- The Washington Times - Thursday, August 4, 2011

Verizon Communications Inc., the region’s top telephone service provider, is facing a 12:01 a.m. Sunday strike deadline, at which time 45,000 union employees in nine states, including Maryland and Virginia, as well as the District, may walk off their jobs.

On Thursday, negotiations appeared to be heading down to that deadline, with neither side expressing great optimism. The last time Verizon’s workforce struck the firm was in 2000, when members of the Communications Workers of America (CWA) and the International Brotherhood of Electrical Workers (IBEW) walked off the job for 18 days.

“The parties are still very far apart,” IBEW media director Jim Spellane told The Washington Times. “Verizon came in with a very draconian set of proposals to cut back [working] conditions, to take it back decades, basically. Our members are obviously resisting that.

“A strike is a drastic action, and it’s a hardship on everybody,” he added, but “it is a possibility.”

Candice Johnson, communications director for the CWA, said that while that union’s “workers want a contract,” Verizon “has made a number of unreasonable demands, especially for a company that has been quite profitable, [having] made $20 billion in profits the last four years.”

Verizon spokesman Richard J. Young, speaking from Philadelphia, where talks are being held, said the firm is “negotiating in good faith, and we hope to reach final agreement that balances the needs of all parties.”

However, he said, the “economy is in a difficult period, and our wireline business has its own set of challenges,” referring to the firm’s traditional telephone business, where customers are connected via a line that comes into the home. That is where the CWA and IBEW members work, and that business has, Mr. Young said, “been declining for past 10 years as consumers use alternative technologies, including wireless and cable telephony.”

Mr. Young asserted that customers are ditching traditional wireline service in favor of wireless cellphones and cable — as well as Internet-based telephony services, such as Vonage and McLean-based Primus Communications. He said the firm is “operating under a cost structure that was set in place several decades ago. Some of the work rules are out of touch with today’s marketplace.”
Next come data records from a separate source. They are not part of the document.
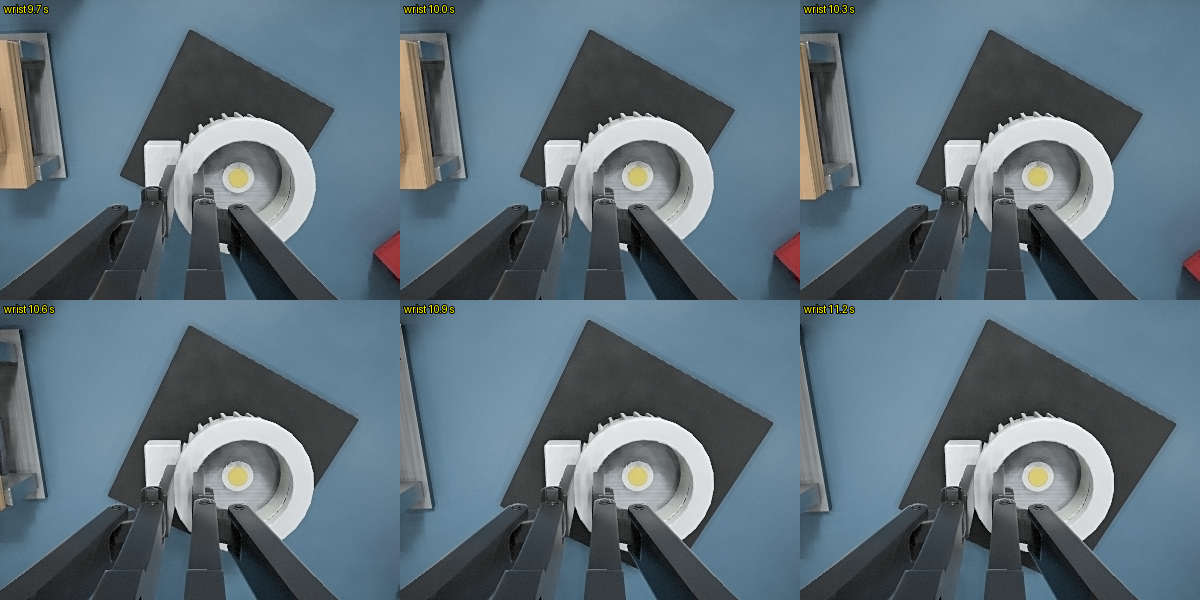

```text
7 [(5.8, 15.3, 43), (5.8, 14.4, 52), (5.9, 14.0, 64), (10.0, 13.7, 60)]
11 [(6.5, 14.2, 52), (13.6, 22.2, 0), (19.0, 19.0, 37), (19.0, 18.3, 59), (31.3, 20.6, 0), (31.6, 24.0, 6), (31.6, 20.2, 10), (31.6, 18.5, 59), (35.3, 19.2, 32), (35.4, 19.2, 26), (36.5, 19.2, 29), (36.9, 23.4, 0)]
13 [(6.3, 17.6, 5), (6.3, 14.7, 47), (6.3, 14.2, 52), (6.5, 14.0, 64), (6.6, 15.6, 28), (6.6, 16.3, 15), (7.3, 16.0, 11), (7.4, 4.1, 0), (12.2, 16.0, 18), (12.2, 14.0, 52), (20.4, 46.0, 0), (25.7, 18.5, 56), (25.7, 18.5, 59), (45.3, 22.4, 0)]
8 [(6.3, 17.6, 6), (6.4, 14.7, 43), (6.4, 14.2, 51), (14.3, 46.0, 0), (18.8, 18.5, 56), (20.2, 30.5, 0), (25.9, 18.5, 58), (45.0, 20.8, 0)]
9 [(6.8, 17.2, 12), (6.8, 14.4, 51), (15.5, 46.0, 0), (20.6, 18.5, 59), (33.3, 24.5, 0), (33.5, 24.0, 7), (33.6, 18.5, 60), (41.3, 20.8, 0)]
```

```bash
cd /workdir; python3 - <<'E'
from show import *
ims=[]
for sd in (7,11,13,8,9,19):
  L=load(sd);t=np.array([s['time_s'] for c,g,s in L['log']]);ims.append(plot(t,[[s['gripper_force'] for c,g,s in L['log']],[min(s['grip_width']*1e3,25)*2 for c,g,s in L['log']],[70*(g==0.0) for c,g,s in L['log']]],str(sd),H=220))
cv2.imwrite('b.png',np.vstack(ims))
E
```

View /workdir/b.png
Verizon, Mr. Young said, needs “to make the wirelines business more competitive.”

“One way is to alleviate some of these costs,” he said.

The firm’s request that unionized workers make a “contribution” towards health care premiums is a sticking point, however.

On the company’s side, Mr. Young said, nonunion employees of Verizon currently pay part of their health insurance premiums, while, in total, the firm “spends more than $4 billion annually on health care, or $400,000 an hour for our employees.”

While declining to discuss specific plans, Mr. Young said the union had been given “several proposals with as little as $100 a month” being requested.

The CWA’s Ms. Johnson asserts the firm’s “health care proposal would cost [union] families another $6,000 a year.”

“From a profitable company such as Verizon, it doesn’t make sense,” she said.

On July 22, Verizon reported 57 cents in earnings per share for the quarter of 2011, versus “a second-quarter 2010 loss of 42 cents per share.”

According to a Verizon news release announcing the results, the company’s top executive was pleased with the financial outcome.

“In terms of earnings growth and the acceleration of revenue growth, this has been one of Verizon’s best quarters since the 2008 economic downturn,” said Ivan Seidenberg, Verizon’s chairman, who gave up his CEO post on Aug. 1 in a pre-retirement move. “We expanded sequential margins in both our wireline and wireless businesses, and in the second half of the year, we expect Verizon to build on this strong, positive momentum to continue to drive profitable, sustainable growth,”

Mr. Seidenberg was quoted as saying, “We remain focused on our cost structure, as we deliver improvements in wireline margins quarter after quarter.”

On Aug. 1, Lowell C. McAdam, a licensed professional engineer who has spent the majority of his 28 year in telecommunications working for Verizon or its predecessor ventures, became president and CEO, succeeding Mr. Seidenberg in the latter role.

Should a strike happen, Mr. Young said, the firm is prepared: “Tens of thousands of [Verizon] managers and other personnel have been trained to perform emergency assignments,” he said, claiming these people would handle “network repair, customer service, [and] billing. We’re confident we can maintain our systems.”

Ms. Johnson, the CWA spokeswoman, said the goal is to keep union jobs in the U.S.: “These are good jobs. Our members have made Verizon the successful company that it is.”